Um, yeah, I've thought about this waaaay too much.
> I'd love to hear what she says if you do bring it up.Hm, me too. I'll post about it after my session this week, if anyone is interested (and if I actually bring it up...).
Thanks for responding.
Posted by shrinking violet on August 15, 2004, at 20:54:12
In reply to Re: Are relationships with T's real, or not?, posted by tinydancer on August 14, 2004, at 15:51:14
>>In the last discussion we had, I told him how much it hurt. That I couldn't understand how I could like him so much, and feel like there was such a fantastic connection, and his response was, "Why can't I like you so much right back and feel the same towards you?" He has been trying to illustrate that just because we can't have a relationship outside of the therapy room doesn't make the relationship we do have less meaningful.
Nice summary...I think that's what my T keeps trying to get me to believe. But then I question her motivation.....is it really true and she's trying to get me to acknowledge it also, or is she trying to get me to acknowledge it and feel it so she can use it (i.e. theoretically it might make me seek similar outside relationships....which, it wouldnt, but I know that's a commonly used technique in therapy).
>> The bottom line is that my T has always respected my feelings, he isn't afraid of my feelings, and has allowed me to have those feelings and bring them in full force into the therapy room. (One of his favorite things to say, "Bring it on!")
He sounds sweet. You're lucky to have him.

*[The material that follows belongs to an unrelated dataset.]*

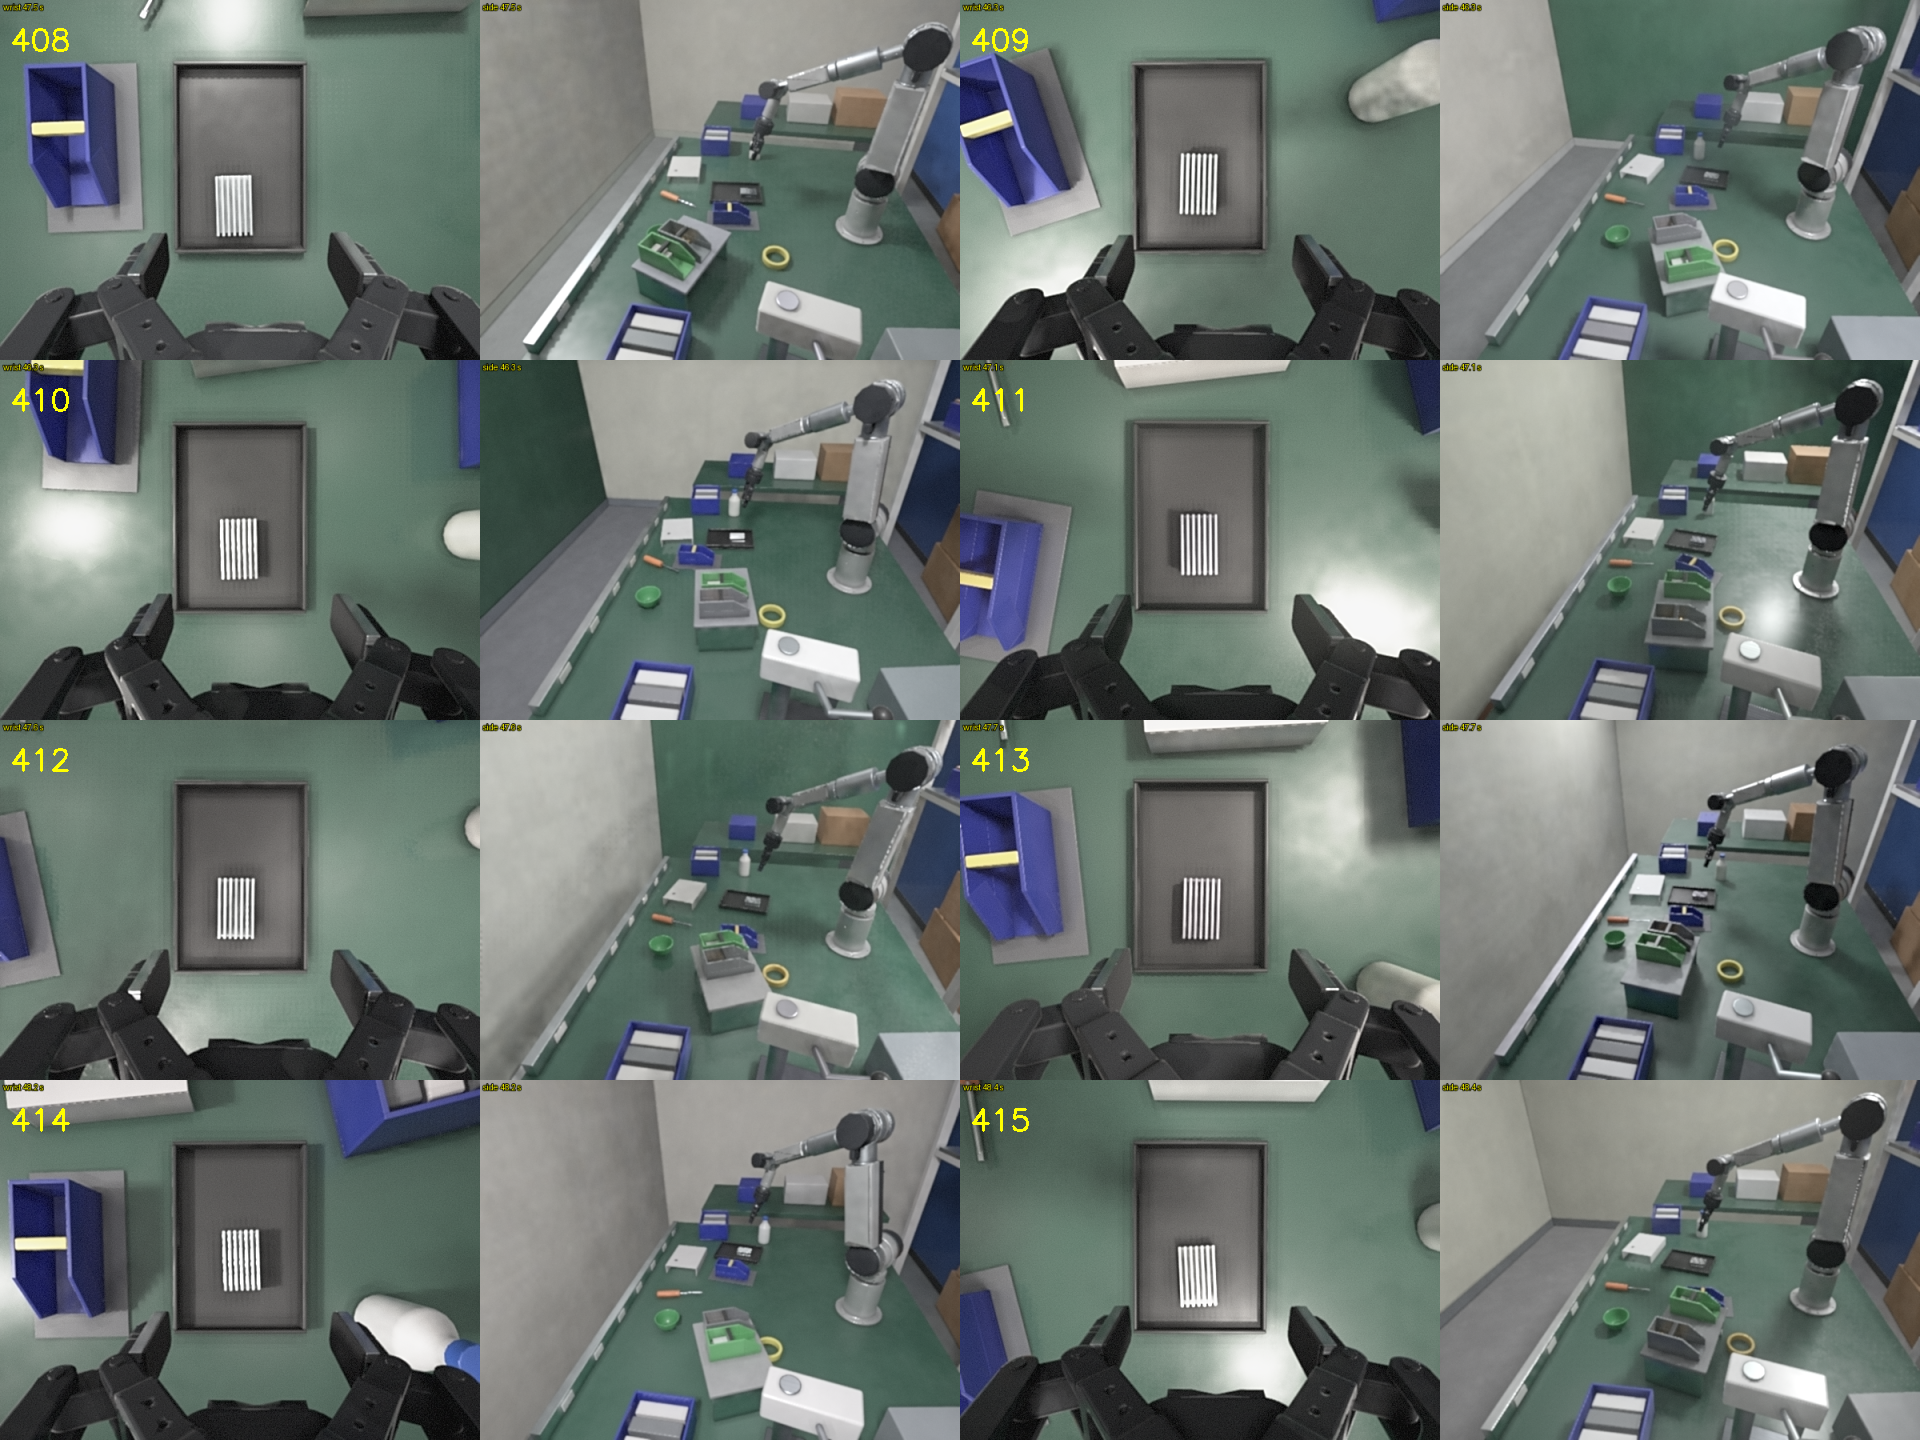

> But the most important thing I want to stress is that the relationship is REAL. If you feel a connection with her, a closeness, you feel that because it is reciprocated! Do you feel close and feel connected to people that don't like you? Never. It's easy to question the nature of it when it seems so confusing, but try to believe in your T. She sounds great!Wow, thank you for validating that for me. And she is great.
Thanks for your response!
>
Posted by shrinking violet on August 15, 2004, at 20:56:20
In reply to Re: Are relationships with T's real, or not?, posted by rubenstein on August 14, 2004, at 18:06:55
I think you should try to talk about this issue with your T, even though it might be hard, especially since he seems open to the discussion and willing to help (hm, maybe I should take my own advice, huh?).
Good luck to you, and thank you for writing.
Posted by shrinking violet on August 15, 2004, at 21:00:20
In reply to Re: Are relationships with T's real, or not?, posted by steelmagnolia25 on August 14, 2004, at 21:32:29
>> Now that we've been apart for a few weeks, I seem to appreciate those words even more. I recall at the time I was thinking to myself, somewhat cynically, "So you can just turn off certain feelings?" But now I truly appreciate that, in my own best interest, he maintained those boundaries even though I was so eager to cross them (not even sexually -- I would enjoy just being his friend!). And I don't consider the fact that he held back some of his personal feelings for the sake of therapy as something that renders the relationship "unreal." It just ensured that we had the optimal therapy relationship...KWIM?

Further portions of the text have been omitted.